Under the effect of different impact speeds, after the axial stress exceeds the peak at the apex, the axial stress generates tensile stress in the axial propagation direction, and after the radial stress exceeds the peak at the center point, the radial stress generates tensile stress in the radial propagation direction. The coal mass is prone to damage under tensile stress, and the tensile stress generated by numerical simulation is consistent with that of the theoretical analysis of the stress waves.

Under the effect of different impact speeds, the axial stress peak, radial stress peak and axial strain peak distribution of the central axis and radial line are in accordance with the power function model.
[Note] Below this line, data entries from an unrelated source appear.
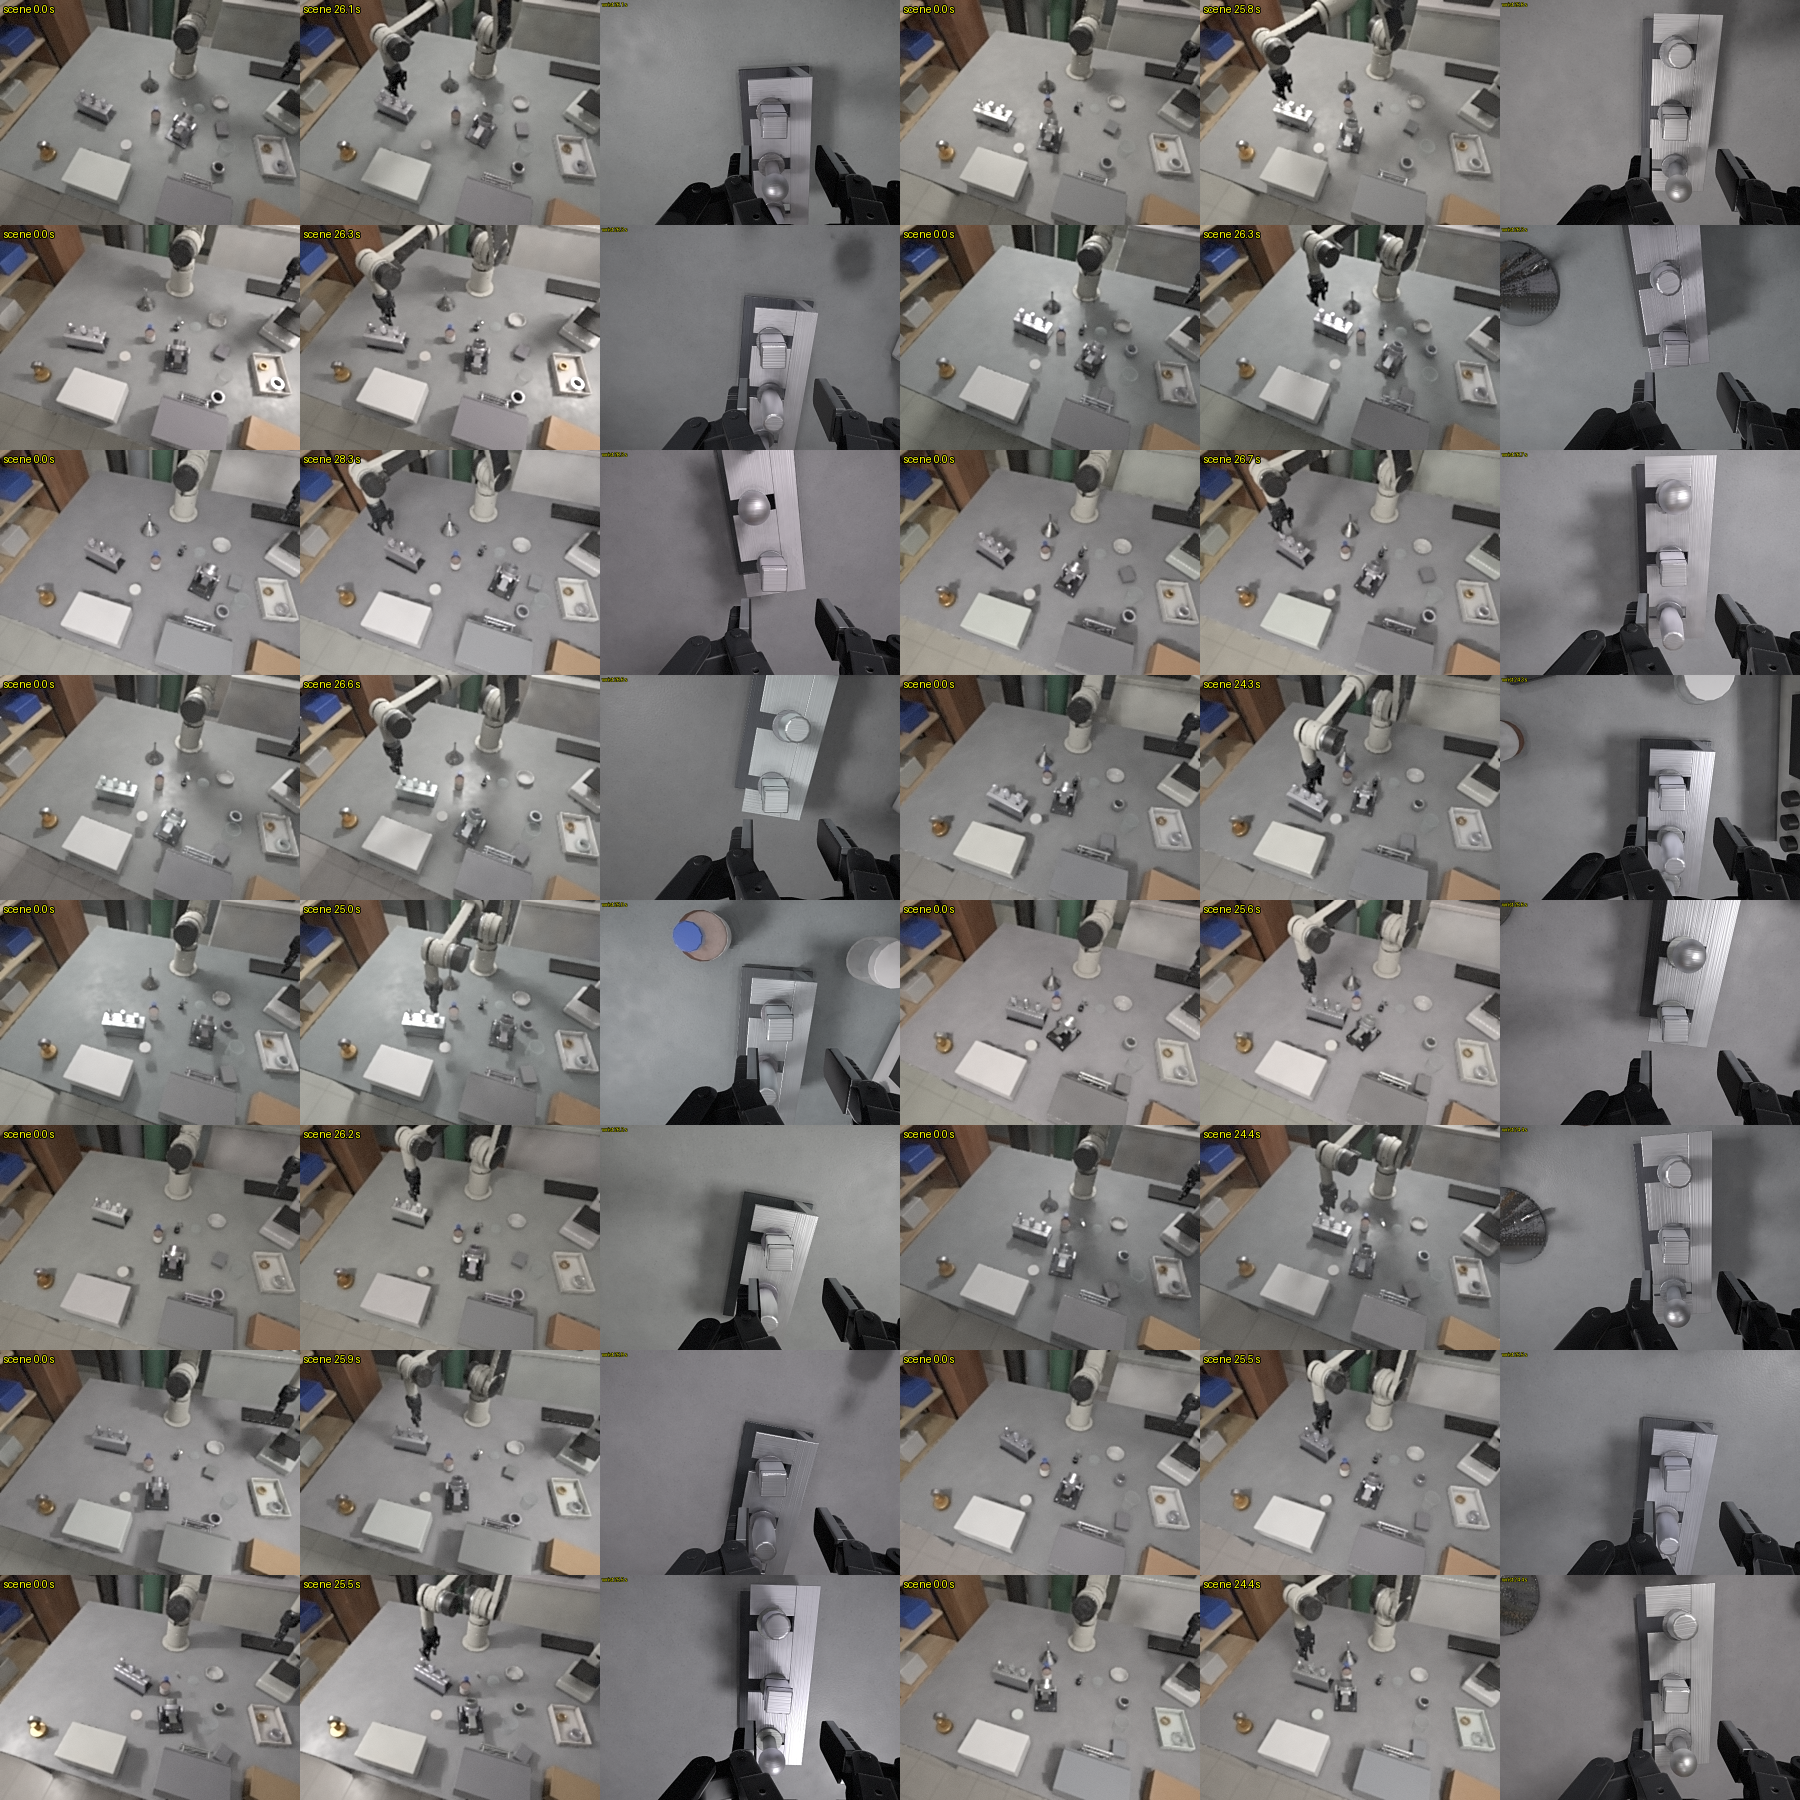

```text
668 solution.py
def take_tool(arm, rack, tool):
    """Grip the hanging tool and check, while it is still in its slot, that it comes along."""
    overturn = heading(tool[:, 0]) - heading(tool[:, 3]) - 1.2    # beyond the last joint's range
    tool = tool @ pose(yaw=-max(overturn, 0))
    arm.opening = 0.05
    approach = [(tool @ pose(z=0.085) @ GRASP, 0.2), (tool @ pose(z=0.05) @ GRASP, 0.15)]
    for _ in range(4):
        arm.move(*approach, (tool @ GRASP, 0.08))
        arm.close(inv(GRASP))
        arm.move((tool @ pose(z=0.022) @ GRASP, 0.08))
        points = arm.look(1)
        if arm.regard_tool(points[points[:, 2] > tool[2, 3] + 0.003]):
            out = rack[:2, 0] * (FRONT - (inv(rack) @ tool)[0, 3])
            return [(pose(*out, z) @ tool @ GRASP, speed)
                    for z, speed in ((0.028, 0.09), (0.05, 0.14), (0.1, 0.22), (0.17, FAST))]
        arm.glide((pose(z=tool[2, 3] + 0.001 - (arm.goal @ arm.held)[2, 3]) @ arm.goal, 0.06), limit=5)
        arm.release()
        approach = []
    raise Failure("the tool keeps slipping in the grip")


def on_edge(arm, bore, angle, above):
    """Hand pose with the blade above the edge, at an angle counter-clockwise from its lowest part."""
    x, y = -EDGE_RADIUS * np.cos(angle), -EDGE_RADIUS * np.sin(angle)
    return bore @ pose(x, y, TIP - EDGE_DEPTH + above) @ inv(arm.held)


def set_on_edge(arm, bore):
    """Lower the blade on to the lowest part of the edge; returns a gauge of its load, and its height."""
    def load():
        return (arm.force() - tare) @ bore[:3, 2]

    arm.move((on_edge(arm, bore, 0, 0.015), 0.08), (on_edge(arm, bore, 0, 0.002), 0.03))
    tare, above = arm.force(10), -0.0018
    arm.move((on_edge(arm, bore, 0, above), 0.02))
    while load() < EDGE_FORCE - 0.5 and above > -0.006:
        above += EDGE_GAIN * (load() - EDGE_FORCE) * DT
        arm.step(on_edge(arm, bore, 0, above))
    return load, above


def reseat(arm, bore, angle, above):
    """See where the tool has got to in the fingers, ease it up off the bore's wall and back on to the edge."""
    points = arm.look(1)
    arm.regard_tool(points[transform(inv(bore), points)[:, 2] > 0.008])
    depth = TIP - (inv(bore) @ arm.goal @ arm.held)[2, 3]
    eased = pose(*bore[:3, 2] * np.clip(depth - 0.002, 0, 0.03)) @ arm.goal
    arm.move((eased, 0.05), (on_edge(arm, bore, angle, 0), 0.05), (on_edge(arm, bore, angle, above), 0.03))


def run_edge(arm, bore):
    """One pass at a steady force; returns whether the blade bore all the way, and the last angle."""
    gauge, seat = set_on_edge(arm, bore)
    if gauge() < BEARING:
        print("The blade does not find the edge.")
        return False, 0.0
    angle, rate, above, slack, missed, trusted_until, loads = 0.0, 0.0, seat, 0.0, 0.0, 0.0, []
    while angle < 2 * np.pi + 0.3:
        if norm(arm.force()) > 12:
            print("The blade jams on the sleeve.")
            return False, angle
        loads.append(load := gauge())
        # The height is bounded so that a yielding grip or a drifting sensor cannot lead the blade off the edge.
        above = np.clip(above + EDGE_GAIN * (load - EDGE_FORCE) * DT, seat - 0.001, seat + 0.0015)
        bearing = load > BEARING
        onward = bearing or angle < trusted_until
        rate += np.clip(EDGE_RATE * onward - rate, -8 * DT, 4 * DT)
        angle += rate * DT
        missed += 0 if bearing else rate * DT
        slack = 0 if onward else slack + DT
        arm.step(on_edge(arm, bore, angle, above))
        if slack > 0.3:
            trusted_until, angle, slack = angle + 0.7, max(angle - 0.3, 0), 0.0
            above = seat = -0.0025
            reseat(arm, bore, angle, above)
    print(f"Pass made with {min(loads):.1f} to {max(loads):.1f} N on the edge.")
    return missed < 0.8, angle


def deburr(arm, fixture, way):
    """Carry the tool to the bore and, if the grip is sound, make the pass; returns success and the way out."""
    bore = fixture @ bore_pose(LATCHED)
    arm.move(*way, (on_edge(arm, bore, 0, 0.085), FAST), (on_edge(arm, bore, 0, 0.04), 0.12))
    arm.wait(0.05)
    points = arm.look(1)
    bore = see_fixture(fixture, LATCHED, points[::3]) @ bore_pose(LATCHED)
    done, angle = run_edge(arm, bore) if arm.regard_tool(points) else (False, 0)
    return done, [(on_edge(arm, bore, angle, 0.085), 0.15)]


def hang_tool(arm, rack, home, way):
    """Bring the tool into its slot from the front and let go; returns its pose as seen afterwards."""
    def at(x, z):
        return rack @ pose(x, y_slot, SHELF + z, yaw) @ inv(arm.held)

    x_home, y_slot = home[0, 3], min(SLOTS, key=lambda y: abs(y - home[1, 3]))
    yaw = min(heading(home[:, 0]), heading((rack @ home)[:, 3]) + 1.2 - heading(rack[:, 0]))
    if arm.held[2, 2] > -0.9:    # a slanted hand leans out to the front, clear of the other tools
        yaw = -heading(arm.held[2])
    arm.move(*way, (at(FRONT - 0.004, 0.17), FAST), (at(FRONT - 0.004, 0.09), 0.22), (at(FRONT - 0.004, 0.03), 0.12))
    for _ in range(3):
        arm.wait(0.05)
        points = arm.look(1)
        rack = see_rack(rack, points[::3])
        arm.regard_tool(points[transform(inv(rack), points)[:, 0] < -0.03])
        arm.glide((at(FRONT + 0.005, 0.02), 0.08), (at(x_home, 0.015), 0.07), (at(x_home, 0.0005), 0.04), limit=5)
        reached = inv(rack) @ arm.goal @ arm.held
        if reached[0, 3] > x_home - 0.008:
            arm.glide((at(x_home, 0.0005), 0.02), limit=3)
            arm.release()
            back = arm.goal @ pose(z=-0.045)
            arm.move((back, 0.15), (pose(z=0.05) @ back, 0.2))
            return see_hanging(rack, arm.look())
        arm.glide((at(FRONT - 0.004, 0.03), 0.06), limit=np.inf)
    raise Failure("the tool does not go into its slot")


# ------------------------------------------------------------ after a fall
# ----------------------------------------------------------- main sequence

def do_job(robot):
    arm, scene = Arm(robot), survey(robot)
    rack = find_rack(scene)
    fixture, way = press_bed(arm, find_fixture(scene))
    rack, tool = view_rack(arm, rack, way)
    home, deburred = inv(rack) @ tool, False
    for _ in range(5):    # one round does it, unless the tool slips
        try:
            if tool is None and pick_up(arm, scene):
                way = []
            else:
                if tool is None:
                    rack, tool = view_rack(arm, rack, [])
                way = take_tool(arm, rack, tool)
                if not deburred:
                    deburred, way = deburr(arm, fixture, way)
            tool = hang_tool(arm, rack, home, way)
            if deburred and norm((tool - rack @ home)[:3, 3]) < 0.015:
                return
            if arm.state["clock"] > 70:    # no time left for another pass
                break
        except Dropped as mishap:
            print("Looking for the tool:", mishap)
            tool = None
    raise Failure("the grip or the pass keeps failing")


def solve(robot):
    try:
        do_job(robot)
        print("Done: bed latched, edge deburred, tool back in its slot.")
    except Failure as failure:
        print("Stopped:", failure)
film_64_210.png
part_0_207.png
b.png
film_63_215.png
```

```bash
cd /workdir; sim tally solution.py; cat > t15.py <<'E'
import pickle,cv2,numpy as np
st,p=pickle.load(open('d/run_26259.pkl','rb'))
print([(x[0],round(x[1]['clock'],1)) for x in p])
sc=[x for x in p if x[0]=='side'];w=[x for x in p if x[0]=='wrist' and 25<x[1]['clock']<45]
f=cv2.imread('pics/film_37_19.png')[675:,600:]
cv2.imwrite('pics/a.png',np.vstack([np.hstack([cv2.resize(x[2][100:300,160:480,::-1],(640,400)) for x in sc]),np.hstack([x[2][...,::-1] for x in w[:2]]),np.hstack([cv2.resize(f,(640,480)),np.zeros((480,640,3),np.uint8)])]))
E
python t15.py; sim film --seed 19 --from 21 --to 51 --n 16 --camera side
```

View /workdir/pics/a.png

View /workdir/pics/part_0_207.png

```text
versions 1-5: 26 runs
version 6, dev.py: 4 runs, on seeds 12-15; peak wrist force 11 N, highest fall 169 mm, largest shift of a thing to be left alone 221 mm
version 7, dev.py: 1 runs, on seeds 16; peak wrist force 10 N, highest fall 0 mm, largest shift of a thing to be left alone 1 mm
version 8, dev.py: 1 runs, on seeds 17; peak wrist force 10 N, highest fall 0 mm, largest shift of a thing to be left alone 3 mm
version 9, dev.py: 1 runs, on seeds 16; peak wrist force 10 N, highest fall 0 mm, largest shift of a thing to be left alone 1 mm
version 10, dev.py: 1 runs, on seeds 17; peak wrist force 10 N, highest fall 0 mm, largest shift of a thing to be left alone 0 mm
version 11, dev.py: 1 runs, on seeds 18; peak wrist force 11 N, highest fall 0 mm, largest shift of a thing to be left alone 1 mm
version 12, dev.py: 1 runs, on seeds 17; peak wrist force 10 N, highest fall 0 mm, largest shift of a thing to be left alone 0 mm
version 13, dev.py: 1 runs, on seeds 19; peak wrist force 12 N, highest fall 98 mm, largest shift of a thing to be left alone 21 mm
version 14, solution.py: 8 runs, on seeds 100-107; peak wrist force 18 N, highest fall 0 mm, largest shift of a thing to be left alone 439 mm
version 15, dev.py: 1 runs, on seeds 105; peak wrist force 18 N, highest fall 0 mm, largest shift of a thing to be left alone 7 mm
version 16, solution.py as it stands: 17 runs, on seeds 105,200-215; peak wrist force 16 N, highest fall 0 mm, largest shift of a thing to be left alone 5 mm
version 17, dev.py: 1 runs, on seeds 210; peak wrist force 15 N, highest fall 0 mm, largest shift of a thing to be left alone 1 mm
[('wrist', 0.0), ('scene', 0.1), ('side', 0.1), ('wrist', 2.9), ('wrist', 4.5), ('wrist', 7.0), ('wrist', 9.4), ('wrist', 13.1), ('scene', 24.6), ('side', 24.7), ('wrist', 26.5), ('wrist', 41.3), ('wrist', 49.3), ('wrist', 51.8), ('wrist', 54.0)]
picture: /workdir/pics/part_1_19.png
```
At the same position, the axial stress peak and the radial stress peak are close, and the axial strain peak is from much larger than the radial strain peak to close to.
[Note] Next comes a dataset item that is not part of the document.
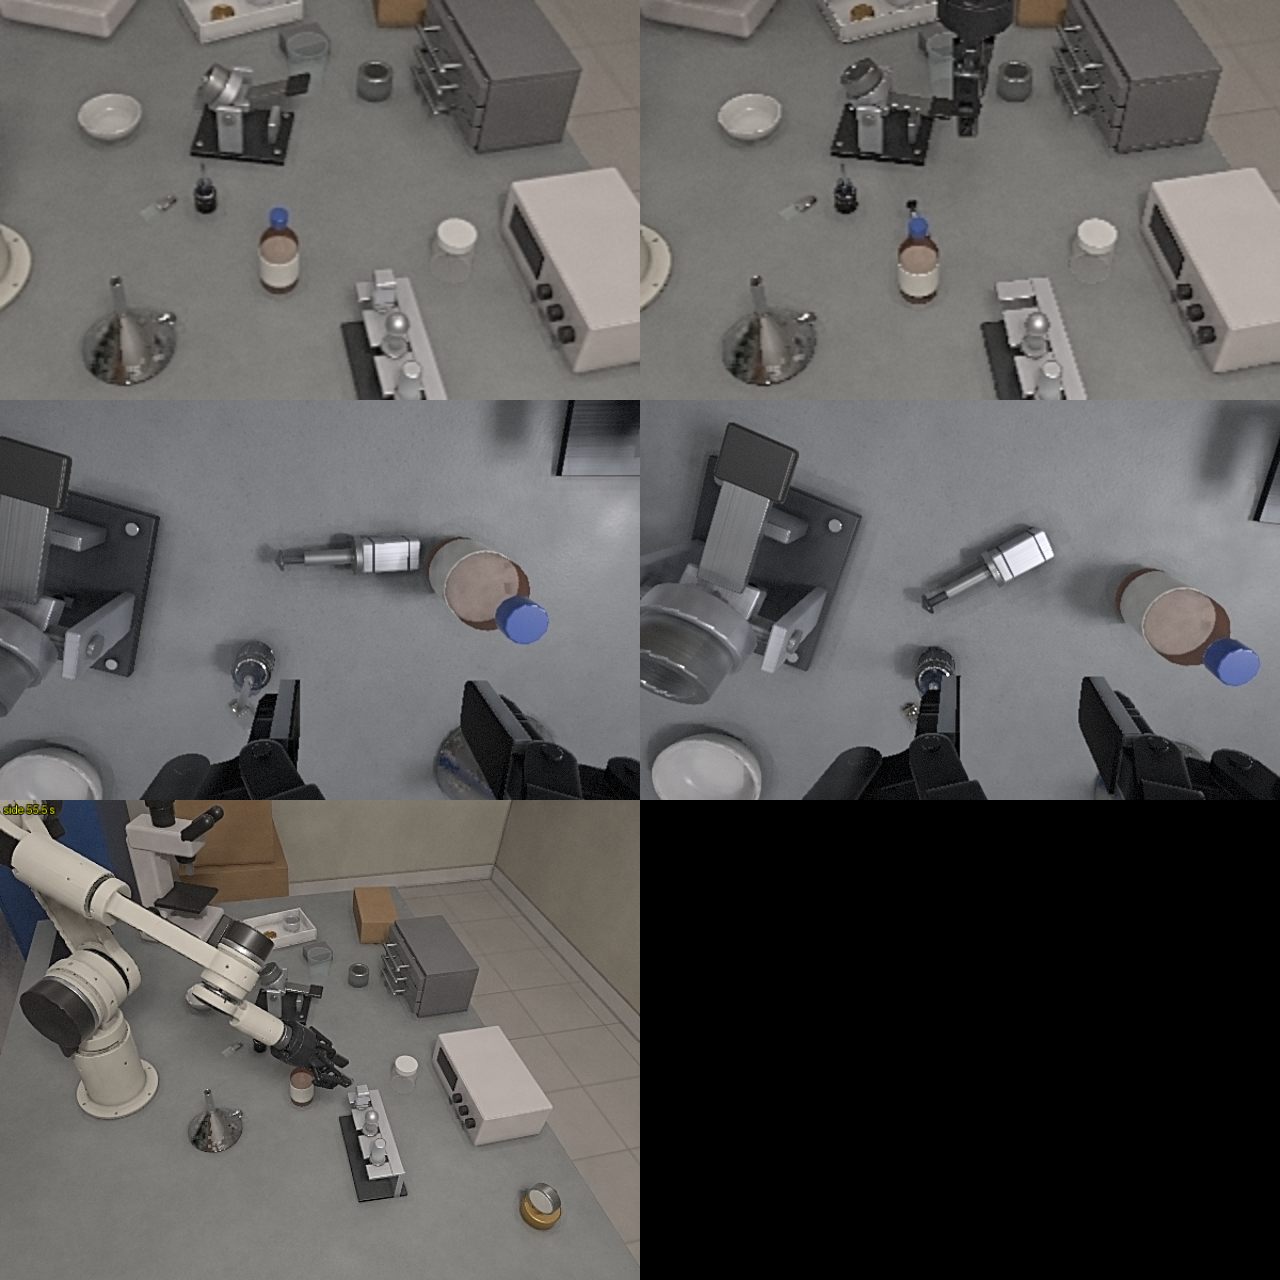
When the speed is large, the axial stress–strain curve is similar to the stress–strain curve of the coal under the dynamic load experiment^67,68, and after the axial stress reaches a maximum value, the axial stress decays rapidly, and the axial strain does note continuously increase.

The initial total energy obtained by the coal mass in the numerical simulation is approximately equal to the kinetic energy of the impact bar calculated according to formula (1). As the speed increases, the damage of the coal mass increases, the total energy loss also increases, and the minimum total energy is roughly equal to the kinetic energy. The change law of the energy and kinetic energy in the coal mass is consistent with the damage law of the coal mass.

Conclusion

At each impact bar speed, the stress and morphological changes of the coal mass are similar, and the force and damage degree increase with increasing impact bar speed.

1. (1)

   Under the effect of different impact speeds, the axial stress peak, radial stress peak, and axial strain peak distribution of the central axis and the radial line are in accordance with the power function. The radial strain distribution does not conform to the power function. At the same position, the axial stress peak and the radial stress peak are close, and the axial strain peak is from much larger than the radial strain peak to close to.

2. (2)

   Under the effect of different impact speeds, the axial stress generates tensile stress in the axial propagation direction, and the radial stress generates tensile stress in the radial propagation direction. The coal mass is prone to damage under tensile stress, and the tensile stress generated by the numerical simulation is consistent with that of the theoretical analysis of the stress waves.

3. (3)

   When the speed is large, the axial stress–strain curve is similar to the stress–strain curve of the coal under the dynamic load experiment, and after the axial stress reaches a maximum value, the axial stress decays rapidly, and the axial strain does note continuously increase.

4. (4)

   The axial stress peak, the axial strain peak and the secant modulus of the element points at the center of the stress surface have a linear relationship with the velocity. The dynamic load can increase the axial stress peak, axial strain peak and secant modulus of the coal mass.

5. (5)

   The critical effective stress and the critical time have an approximately linear relationship with the impact bar velocity. When the strain of the coal mass reaches a certain value, cracking occurs, and the strain does not increase due to the failure of the unit.

6. (6)

   The maximum total energy, minimum total energy and kinetic energy of the impact bar and the velocity have a power function relationship. Most of the kinetic energy of the impact bar is converted into the total energy of the coal mass. When the dynamic load is large, most of the energy is in the form of kinetic energy, and the total energy loss also increases.